Chickie never cried. She didn’t cry at her father’s funeral, and she didn’t cry when the two police officers showed up at their filthy apartment, full of empty vodka bottles and pills, to take her mother away.
One of the officers was a woman who acted overly compassionate and warm, and to Chickie, it seemed feigned and slightly arrogant. This disgusted her. For some reason, it mixed in her mind with the disgust of finding Renee’s dad in the bathroom pleasuring himself the day before.
“It’s going to be okay,” the officer said, patting her shoulder. The condescension made bile gather in Chickie’s throat. The fuck it is.
Chickie walked to the room she shared with her mother and packed up her clothes: a cotton shirt with the logo of a Mexican restaurant they’d loved, a pair of faded, too-loose jeans, a busted bra, an extra pair of underwear that used to be gray. She looked at her mother’s things, especially the ceramic elephant sitting on the windowsill. Chickie had always admired the figurine, which was probably a gift from one of her mother’s boyfriends. It symbolized the precious, hateful, and painfully loving relationship she had with her mother. She would run her fingers over its lines and indentations after putting her mother to sleep beside her. We’ll be okay , she would say to herself during those times. But she didn’t mean it the way the police said it.
They were waiting. She left the elephant on the sill and left the room for the last time.
Farah Peña is always that other woman. She imagines that, on some other planet, she walks around in a nightgown, fresh from a bath, living the life she should’ve lived. That other Farah leans against the brick of her house, exhaling sweet breath, holding a wineglass to her mouth, tasting something foreign and glistening. Her mouth is not a horrid thing — just a mouth. Her breasts and torso held lightly in a gown for sleeping, and just that — a body. She listens to the crickets’ and frogs’ music. She goes back into her own house, disappears behind a thick layer of curtains fat with dreams, with hours and hours stitched inside them. Oh, how that other Farah sleeps.
She hasn’t heard the sound of frogs and crickets in years. It’s annoying and sad — the wrong background noise for a concrete lot with pitiful fists of grass and weeds growing from split cracks. Farah stubs out her cigarette on the bottom of one of the black stilettos — the ones that don’t slide against the spa floor, that give off a solid crunch when she walks in them, like she might be safe in them.

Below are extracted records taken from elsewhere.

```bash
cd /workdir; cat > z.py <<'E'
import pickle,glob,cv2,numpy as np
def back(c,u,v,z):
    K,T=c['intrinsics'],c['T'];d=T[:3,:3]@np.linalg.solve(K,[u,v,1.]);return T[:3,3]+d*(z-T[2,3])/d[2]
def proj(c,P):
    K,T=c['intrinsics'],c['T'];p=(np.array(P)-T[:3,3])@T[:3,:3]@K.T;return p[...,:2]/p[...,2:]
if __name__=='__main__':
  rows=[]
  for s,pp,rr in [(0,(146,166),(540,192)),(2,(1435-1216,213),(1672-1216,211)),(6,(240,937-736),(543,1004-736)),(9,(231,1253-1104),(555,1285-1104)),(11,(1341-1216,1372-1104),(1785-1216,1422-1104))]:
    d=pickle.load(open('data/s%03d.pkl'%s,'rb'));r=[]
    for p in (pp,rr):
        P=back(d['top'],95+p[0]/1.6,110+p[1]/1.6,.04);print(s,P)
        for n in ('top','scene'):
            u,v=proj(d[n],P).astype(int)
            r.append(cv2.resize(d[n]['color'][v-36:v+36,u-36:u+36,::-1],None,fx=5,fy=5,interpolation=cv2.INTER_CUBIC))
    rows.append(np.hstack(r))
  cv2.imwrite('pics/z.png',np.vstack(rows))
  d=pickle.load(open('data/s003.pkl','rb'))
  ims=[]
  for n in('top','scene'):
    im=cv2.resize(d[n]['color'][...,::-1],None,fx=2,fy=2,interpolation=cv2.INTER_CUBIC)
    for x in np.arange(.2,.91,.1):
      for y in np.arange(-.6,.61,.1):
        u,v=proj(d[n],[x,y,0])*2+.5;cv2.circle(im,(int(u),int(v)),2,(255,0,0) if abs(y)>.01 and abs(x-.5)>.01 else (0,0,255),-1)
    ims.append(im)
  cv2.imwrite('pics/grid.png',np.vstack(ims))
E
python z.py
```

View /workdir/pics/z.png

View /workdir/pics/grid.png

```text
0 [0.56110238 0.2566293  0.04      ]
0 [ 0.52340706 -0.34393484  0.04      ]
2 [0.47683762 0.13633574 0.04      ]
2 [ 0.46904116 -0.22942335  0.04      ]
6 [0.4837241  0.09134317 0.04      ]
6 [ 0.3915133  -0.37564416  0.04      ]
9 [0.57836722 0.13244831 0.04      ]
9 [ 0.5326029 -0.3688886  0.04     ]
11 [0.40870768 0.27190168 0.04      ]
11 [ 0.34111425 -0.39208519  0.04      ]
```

She likes the gritty sound they make when she walks, the way they’re too big for her feet and not two or three sizes too small. She took them from Mary’s feet while she slept off the fresh bruises one of the johns had left. It was a repeat guy, a soccer-dad type who spooned his wife at night — the worst kind. Farah’s prepared for the same john now, her little stash lined up neatly at least an hour before he’s expected to show up: the plastic card with the Pizza Hut logo propped against her can of spray lubricant.